The enthusiasm to jump on the AI train is understandable and encouraged, but the success of AI depends on the complete universe of data being captured and analysed through a large-scale database with continuous analysis of the convergence between predictive and real time data. Premature failure of AI projects is a common concern, and one that is legitimate; recent numbers show 85% of all AI projects fail, sometimes before they have even been initiated, Why? Well, oftentimes, these big projects are misaligned with business priorities. Especially today, a lot of businesses are invested in keeping their traditional processes going, so embarking on such an altering project is not likely to make the top priorities list.
AI is expensive. Spending on AI projects and solutions will hit the $58 billion mark within the next few years. Many companies tend to take a leap into a sea of information on the matter and end up with one takeaway: AI helps cut cost. While this is true, the results take time, effort and skills. From partnering with the right solution providers, to hiring the perfect candidates to administer AI projects. A lot of companies will initiate and then withdraw when the costs are fully evaluated in comparison to the results. This is why strategising AI projects is essential to success, but still does not guarantee it.

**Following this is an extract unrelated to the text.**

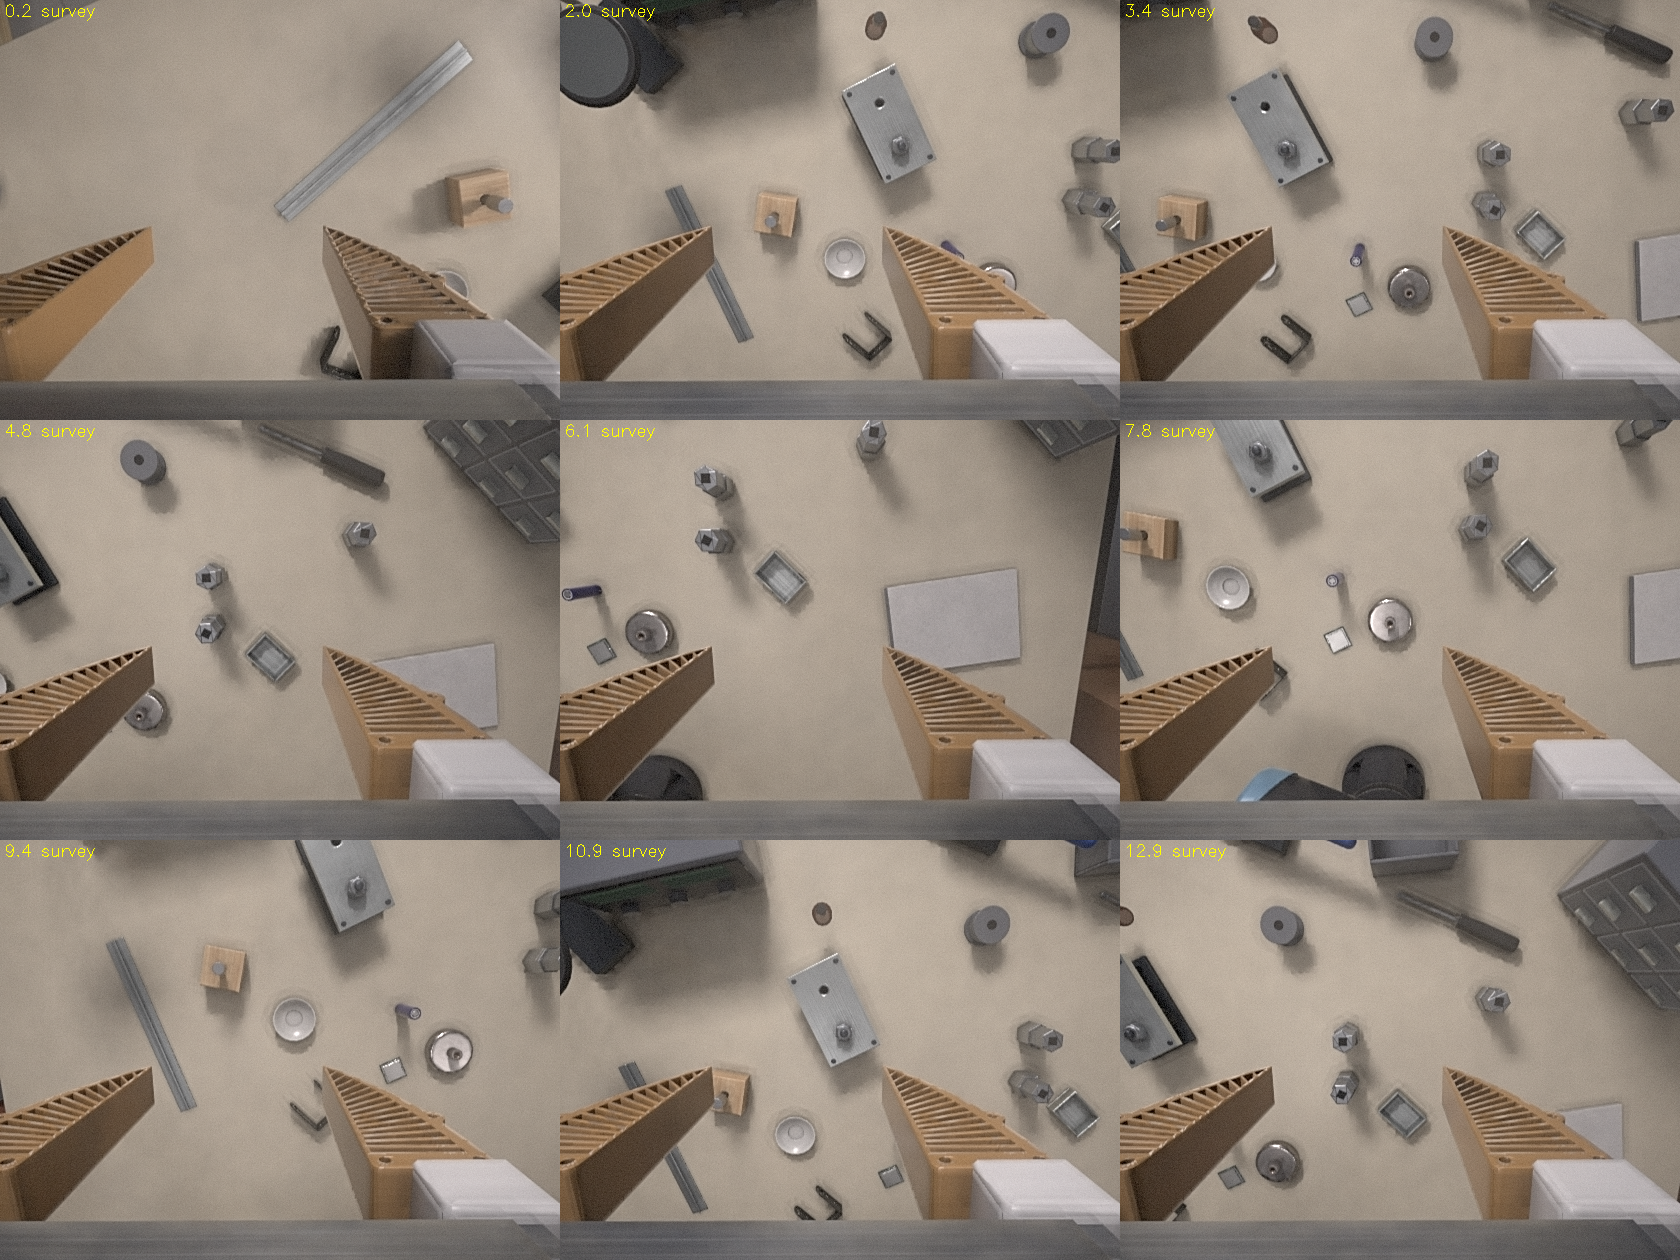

This relates to the way AI is described as risky business. It is considered an expensive tool that is hard to measure and maintain. However, developing strategy and approach can set companies on the right path. It must always start with a problem the business is facing, and a question; Can AI solve it? A strategy can then be designed and set, with proper and regular measuring of RoI.
The way an AI solution will work for a business is through data, and the quality of data it is fed with. This poses another threat to AI projects, and is considered a major contributing factor in their failure. AI requires a lot of data in order to deliver, and the more the better. If a company is small, with not much data to go from, then expectations must be scaled to that level of data availability. The data must also be relevant to the problem the AI solution is designed to solve, and oftentimes such intricacies aren’t even considered.
AI is risky, but the rewards can bring cost-cutting and long-term success to business. It is most crucial to consider data quality and availability when AI adoption is on the table. Strategy, success and failure measurement criteria are also determining steps in the adoption process. Meanwhile, globally, the direction business is going towards is one that should solve the issue of low skill levels and expertise in the field.
Key Takeaways
- Spending on AI projects and solutions will hit the $58 billion mark within the next few years.
- AI adoption must be a step-by-step process, starting with why the business needs it, and how it can help.
- AI is risky, but the rewards can bring cost-cutting and long-term success to business.